Overall they call it a walkable “neo-traditional” neighborhood, with house styles and sizes typical of those built at the turn of the 20th century.

The Turners are proposing 435 single-family homes and 20 townhouses on lots ranging from 4,000 square feet up to nearly 17,700 square feet.

“These homes are intended to be affordable to young families and empty-nesters; the condominiums are geared toward singles, couples and smaller families,” they write in explaining design guidelines and the philosophy of Willow Creek.

Smaller lots will be the most affordable.

The reason for fewer lots boils down to a gently sloping earth berm.

A noise barrier between the subdivision and the bypass to the east was included in the initial approval, but plans were to build an earth berm with much steeper slopes than the 33 percent — or 3-to-1 slope — that city staff required.
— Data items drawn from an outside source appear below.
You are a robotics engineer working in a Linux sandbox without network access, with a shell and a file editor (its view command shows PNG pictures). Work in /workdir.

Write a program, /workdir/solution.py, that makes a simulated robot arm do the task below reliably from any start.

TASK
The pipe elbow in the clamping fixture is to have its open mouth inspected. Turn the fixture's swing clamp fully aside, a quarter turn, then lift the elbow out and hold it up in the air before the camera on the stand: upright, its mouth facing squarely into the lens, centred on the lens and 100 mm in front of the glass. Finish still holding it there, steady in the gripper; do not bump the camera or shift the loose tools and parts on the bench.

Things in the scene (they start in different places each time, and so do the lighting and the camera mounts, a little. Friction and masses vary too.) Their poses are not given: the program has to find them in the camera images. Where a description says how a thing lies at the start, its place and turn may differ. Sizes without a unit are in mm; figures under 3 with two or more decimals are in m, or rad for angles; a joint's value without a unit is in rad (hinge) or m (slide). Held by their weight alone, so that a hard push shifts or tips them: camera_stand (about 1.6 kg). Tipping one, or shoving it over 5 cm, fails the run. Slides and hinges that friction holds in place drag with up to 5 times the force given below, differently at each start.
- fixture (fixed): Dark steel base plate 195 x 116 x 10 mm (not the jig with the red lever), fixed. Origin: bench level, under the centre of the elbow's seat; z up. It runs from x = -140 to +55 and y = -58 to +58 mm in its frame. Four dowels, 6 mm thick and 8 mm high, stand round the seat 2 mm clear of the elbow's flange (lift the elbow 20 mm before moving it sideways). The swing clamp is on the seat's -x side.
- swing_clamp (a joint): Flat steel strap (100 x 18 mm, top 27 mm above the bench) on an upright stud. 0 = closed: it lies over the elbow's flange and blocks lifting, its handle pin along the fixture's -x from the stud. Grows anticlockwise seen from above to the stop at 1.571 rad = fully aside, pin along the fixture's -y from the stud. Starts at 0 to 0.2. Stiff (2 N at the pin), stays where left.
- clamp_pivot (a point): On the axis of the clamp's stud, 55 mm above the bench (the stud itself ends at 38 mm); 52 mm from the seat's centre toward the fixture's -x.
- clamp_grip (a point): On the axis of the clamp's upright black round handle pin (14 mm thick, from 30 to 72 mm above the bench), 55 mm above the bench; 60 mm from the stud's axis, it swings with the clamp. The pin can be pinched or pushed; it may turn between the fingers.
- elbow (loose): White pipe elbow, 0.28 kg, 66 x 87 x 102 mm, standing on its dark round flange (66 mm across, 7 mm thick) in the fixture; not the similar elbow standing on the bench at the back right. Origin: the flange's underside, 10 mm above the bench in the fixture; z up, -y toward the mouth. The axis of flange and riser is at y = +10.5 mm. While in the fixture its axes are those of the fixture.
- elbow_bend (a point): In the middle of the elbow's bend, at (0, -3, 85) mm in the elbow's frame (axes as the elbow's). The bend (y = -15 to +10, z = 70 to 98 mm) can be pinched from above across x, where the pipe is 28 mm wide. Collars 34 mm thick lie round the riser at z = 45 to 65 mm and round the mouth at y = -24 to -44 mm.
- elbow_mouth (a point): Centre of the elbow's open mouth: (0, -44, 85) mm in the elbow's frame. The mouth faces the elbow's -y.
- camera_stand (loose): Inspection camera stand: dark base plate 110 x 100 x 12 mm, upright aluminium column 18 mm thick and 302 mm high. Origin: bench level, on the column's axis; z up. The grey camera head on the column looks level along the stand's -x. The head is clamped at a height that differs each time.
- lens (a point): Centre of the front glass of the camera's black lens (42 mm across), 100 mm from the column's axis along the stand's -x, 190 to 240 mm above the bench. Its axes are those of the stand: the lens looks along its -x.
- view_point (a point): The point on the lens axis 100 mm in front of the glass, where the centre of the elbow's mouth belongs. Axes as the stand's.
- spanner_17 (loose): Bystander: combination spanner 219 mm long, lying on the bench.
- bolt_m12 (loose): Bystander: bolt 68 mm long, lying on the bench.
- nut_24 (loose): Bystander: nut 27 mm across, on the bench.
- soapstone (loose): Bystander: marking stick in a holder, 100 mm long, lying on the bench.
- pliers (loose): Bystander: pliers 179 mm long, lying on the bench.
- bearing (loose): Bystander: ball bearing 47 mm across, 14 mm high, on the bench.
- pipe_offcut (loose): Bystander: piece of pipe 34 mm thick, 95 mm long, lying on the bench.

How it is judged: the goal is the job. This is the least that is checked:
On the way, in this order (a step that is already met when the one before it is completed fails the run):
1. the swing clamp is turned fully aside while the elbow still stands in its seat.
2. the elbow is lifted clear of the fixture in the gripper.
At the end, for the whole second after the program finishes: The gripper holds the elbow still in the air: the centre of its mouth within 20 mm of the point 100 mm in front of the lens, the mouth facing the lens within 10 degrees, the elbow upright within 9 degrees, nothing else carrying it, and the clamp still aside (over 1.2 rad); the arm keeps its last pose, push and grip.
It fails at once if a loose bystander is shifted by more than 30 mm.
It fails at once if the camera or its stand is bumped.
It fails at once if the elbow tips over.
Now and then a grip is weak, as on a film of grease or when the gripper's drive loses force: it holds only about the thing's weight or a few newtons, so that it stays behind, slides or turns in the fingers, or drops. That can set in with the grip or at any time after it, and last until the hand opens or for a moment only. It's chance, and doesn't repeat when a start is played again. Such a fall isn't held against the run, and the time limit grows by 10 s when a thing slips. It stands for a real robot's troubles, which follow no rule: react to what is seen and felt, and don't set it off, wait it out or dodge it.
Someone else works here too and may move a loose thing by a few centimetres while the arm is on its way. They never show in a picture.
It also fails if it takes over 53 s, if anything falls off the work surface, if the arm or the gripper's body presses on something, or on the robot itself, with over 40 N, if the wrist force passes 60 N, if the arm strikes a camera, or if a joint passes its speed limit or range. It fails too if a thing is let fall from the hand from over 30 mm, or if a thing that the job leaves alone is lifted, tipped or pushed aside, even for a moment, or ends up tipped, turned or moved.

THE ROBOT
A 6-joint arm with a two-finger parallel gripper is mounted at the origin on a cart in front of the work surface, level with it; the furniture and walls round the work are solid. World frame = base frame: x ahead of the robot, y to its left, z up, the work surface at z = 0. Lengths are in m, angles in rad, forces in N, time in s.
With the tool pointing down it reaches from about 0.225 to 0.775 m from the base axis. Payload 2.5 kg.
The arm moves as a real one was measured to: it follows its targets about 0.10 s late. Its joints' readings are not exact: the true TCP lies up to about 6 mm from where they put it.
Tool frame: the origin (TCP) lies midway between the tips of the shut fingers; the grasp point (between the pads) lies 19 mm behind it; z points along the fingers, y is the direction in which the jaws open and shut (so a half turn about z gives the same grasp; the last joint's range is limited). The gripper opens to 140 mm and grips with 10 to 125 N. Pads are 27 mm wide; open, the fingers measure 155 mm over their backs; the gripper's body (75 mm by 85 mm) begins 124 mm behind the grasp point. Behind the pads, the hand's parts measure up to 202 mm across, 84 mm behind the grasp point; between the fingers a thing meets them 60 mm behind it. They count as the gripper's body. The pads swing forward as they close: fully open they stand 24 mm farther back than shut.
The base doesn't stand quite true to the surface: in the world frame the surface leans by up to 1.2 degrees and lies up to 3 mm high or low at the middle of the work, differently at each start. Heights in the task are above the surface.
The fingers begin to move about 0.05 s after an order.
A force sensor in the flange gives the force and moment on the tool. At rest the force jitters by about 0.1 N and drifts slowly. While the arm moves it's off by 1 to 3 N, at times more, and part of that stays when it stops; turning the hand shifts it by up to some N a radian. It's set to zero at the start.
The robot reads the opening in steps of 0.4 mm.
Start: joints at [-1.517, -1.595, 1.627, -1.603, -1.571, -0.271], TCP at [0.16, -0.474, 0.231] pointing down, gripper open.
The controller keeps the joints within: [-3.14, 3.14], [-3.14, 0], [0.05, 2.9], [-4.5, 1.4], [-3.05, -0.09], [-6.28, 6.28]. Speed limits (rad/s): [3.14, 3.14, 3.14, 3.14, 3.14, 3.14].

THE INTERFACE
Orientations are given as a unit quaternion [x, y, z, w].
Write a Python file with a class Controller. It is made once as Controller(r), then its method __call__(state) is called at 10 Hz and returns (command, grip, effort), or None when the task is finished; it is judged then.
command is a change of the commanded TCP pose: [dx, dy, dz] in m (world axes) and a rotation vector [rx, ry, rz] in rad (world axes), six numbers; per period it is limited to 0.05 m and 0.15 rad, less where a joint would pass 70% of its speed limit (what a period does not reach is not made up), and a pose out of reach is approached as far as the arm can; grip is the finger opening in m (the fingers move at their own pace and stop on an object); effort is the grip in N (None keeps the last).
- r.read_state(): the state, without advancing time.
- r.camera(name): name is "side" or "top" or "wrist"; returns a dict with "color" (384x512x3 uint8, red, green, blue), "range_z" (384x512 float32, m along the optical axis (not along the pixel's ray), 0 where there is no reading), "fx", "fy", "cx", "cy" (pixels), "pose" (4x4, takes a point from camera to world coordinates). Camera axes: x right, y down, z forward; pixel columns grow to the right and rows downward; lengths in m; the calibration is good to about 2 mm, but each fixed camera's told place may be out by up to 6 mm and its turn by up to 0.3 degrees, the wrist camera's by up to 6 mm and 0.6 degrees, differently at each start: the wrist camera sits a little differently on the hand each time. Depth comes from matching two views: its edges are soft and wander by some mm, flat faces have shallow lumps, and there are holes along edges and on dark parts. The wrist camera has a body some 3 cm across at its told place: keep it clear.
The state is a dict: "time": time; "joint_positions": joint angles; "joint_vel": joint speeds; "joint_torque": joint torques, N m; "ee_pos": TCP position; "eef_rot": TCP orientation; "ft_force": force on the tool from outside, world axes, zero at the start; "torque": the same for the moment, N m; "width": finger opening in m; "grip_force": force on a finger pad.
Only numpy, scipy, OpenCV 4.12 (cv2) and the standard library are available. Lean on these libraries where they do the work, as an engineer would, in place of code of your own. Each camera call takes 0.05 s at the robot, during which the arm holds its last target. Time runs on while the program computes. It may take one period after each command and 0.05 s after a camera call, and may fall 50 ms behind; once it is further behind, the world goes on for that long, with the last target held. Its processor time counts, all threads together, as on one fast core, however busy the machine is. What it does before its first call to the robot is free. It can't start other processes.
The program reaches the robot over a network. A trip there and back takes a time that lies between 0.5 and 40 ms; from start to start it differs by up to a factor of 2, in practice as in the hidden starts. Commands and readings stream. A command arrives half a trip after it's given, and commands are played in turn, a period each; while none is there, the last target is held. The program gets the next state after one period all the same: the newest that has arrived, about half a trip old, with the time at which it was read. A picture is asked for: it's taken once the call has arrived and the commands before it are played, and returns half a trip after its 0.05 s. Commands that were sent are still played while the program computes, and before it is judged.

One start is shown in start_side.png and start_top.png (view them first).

Developers had to add considerably to the open area on the east to make room for the berm. They accommodated that by changing the roads and lots on the east side.

An alley also was added to the back side of lots bordering the Ashley Creek buffer area to the northeast. It uses up land but helps define the boundary for public areas and provides a rear access to homes so garages won’t protrude in front.

The number of front-loaded homes also is reduced by reconfiguring lots near a park in the west side, making the park larger.

One condition of preliminary plat approval in 2007 was that Willow Creek’s eastern entry from Foy’s Lake Road be moved 300 feet to the west, leaving a required separation between that access road and the planned roundabout for the bypass.

Developers say the topography of the site makes that request impractical, so they propose moving it 900 feet west of the original location and west of Valley View Drive to the south. A similar access road is planned to the east.

Another road change wipes out the north-south arterial entering into the center of Willow Creek from Foy’s Lake Road.

Building it to Kalispell city standards would have meant excavating more than 1 million cubic yards of dirt and rock, developers said. And the major changes to topography would have diverted stormwater that naturally runs north toward Ashley Creek, instead sending it south to Foy’s Lake Road.

They abandoned the central road in favor of two arterials following the perimeter of the project. Narrower collector roads and alleys run through the development. The arterials join into a road that eventually will continue north to U.S. 2.

Developers also may be required to install a traffic light at the east access from Foy’s Lake Road and a left-turn deceleration lane on U.S. 2.

The new bypass is expected to take care of nearly all of the current and future traffic problems along Meridian Road, the subdivision’s traffic study found. That would mean Willow Creek probably wouldn’t have to install a series of traffic lights or other mitigation that had been expected in the initial plan.

City planner Sean Conrad is taking the proposed changes through the review process now, and expects to have a staff report ready for Planning Board members to consider at their March 9 meeting.